Ruminations

Blog dedicated primarily to randomly selected news items; comments reflecting personal perceptions

Wednesday, January 30, 2008

Weather Report, Wind Warning

The weather forecast warns of a flash-freeze. We've already received a bounty of nature's winter-fierce offerings. Overnight freezing rain as the temperature rose from yesterday's high of -7-degrees C. Followed by rain, then ice pellets, and finally snow. Reports are coming in from all over the province, of hazardous driving conditions, fog and white-outs; treacherously icy highways. City buses late, or taken off their routes.

Local police forces and the Ontario Provincial Police plead with motorists to stay off the roads, if they can. School bus routes cancelled in rural areas. Municipal snow ploughs taken off the roads; too dangerous even for them. A series of fierce winter storms, wreaking havoc from the West coast to Canada's East. Giving Vancouver an unaccustomed snowbath, and Prince Edward Island a true winter headache with 95% residential power outage.

Wind whooshes through the tree tops, whirling them about, the trunks bowing in courtly response. Fir boughs turn themselves upward in response to the wind's obstreperous prompting, as though pleading for gentler treatment. The flat needles' undersides bright blue-green, against the darker green of their flip sides.

The huge old double-spired pine at the fork of the ravine trails, situated at the very bottom of the first long descent has a decided lean away from the creek behind it, toward the trail in front of it. Where we are wont to descend and ascend. The pine is a grand old tree, in fairly good shape, but its lower trunk at ground level, rising to roughly 6 feet on one side is bereft of bark, and appears hollow.

There have been countless emergency road closures on provincial highways, adversely affecting access for hydro crews attempting to restore lost power to various rural areas. Power outages in these temperatures and weather conditions hamper life in the most miserable way for tens of thousands of people whose energy source has been impaired. No heat, no light, no water. The hydro authority warns that some residents may have to wait several days for resumption of power.

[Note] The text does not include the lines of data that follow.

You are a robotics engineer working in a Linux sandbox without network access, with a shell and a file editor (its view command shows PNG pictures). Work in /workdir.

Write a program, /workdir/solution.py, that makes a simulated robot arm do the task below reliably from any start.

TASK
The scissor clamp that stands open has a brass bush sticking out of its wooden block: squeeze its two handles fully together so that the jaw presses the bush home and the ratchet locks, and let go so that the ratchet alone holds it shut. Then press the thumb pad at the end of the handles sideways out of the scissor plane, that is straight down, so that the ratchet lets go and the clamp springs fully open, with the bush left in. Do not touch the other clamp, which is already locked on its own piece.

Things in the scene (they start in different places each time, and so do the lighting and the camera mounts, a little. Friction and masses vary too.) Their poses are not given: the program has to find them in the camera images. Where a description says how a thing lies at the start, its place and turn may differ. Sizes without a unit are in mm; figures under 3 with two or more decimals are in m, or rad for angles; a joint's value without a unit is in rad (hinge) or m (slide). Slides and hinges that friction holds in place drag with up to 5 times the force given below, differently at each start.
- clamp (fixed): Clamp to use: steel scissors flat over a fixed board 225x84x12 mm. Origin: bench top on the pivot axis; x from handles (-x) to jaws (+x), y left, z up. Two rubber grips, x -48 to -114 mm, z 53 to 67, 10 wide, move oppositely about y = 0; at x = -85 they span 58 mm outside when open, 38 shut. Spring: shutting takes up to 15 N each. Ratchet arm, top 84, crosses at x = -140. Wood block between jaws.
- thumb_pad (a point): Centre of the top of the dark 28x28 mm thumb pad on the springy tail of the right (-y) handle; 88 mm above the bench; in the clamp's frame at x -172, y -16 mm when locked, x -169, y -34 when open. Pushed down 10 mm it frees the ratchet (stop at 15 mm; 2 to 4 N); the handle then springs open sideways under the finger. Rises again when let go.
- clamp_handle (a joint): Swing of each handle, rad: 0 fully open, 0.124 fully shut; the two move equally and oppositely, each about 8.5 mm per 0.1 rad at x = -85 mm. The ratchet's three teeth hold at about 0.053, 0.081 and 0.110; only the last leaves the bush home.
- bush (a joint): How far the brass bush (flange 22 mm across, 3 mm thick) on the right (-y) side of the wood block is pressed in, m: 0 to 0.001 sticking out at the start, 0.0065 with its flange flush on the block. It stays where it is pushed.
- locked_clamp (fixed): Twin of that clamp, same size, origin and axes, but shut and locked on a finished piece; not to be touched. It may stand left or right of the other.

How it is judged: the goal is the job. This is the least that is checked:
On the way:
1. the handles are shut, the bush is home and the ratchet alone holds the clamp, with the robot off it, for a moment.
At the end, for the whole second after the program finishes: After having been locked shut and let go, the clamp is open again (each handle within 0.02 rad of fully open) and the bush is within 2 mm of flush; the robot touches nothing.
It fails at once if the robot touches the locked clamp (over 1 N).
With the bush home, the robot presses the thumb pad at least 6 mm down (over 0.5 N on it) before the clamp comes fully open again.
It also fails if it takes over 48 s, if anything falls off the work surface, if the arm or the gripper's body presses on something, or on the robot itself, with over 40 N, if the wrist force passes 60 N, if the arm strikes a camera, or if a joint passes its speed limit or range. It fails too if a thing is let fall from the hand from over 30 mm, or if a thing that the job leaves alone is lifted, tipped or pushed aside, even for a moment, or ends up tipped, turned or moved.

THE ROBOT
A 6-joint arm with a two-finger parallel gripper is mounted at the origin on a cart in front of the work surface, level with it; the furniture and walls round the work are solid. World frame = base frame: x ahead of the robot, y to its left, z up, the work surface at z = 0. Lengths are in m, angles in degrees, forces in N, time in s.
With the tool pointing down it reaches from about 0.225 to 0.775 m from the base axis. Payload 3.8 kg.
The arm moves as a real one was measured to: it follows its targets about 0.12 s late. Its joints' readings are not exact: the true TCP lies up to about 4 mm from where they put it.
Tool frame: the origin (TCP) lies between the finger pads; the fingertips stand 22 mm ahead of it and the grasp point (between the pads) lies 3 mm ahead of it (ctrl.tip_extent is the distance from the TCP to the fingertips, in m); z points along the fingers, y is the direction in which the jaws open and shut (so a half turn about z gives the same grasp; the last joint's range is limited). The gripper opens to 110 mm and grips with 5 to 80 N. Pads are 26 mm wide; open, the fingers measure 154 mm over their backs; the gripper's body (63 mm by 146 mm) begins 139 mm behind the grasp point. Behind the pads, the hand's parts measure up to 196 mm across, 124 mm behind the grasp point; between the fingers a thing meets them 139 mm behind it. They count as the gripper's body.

Ferociously gusting winds shriek above us as stubborn fall leaves still clinging to a stand of immature ironwood are loosed and whip across the trail. Earlier, standing beside our sliding doors looking onto the deck, I watched as an almost-transparent leaf appeared suddenly, thrust through the lattice. And, as though it was a desperate, sentient thing, found a place of refuge for itself, nestling between the deck floor boards and a bank of icy snow.

Wind chugs energetically about us in fierce gasps of frenzied gusts. I'm unable to stop my eyes from weeping, and dab at them continuously as we proceed along the snow-mounded, frozen and well-trodden trail, just lightly covered with the remnants of the last flurries. Earlier, the rain had already loosed and melted the snow accumulated on boughs and branches.

We peruse our close landscape, identifying the corpses of trees ready to keel over at the wind's insistence. The presence of these decade-old snags of various heights and volume - mostly birch which had suffered most egregiously from the '98 Ice Storm - makes for a wary ramble. They've been well punctured by woodpeckers, colonized by various types of lichen and fungi; sad remnants of once-beautiful tree specimens.

Tree trunks, like those of some ironwood, pin cherry, hawthorn and spruce are host to rich colonies of dark green moss. Alongside circular, brighter-green disks of lichen. A huge old poplar looks quite odd, its trunk glazed a grey-blue colour. A trick of the ambient light darkened by heavy overhead clouds - or, perhaps, remnants of the freezing rain that had slathered it overnight....?

The sky bustles, busy with dark grey-to-pewter clouds. Yet, on occasion the wind-harried clouds part company sufficiently to allow a glimpse of brightness above and beyond. Escaping sun rays even manage, fleetingly, to cast their brightness on the snowy terrain, bringing all the bumps and hollows into eerie relief.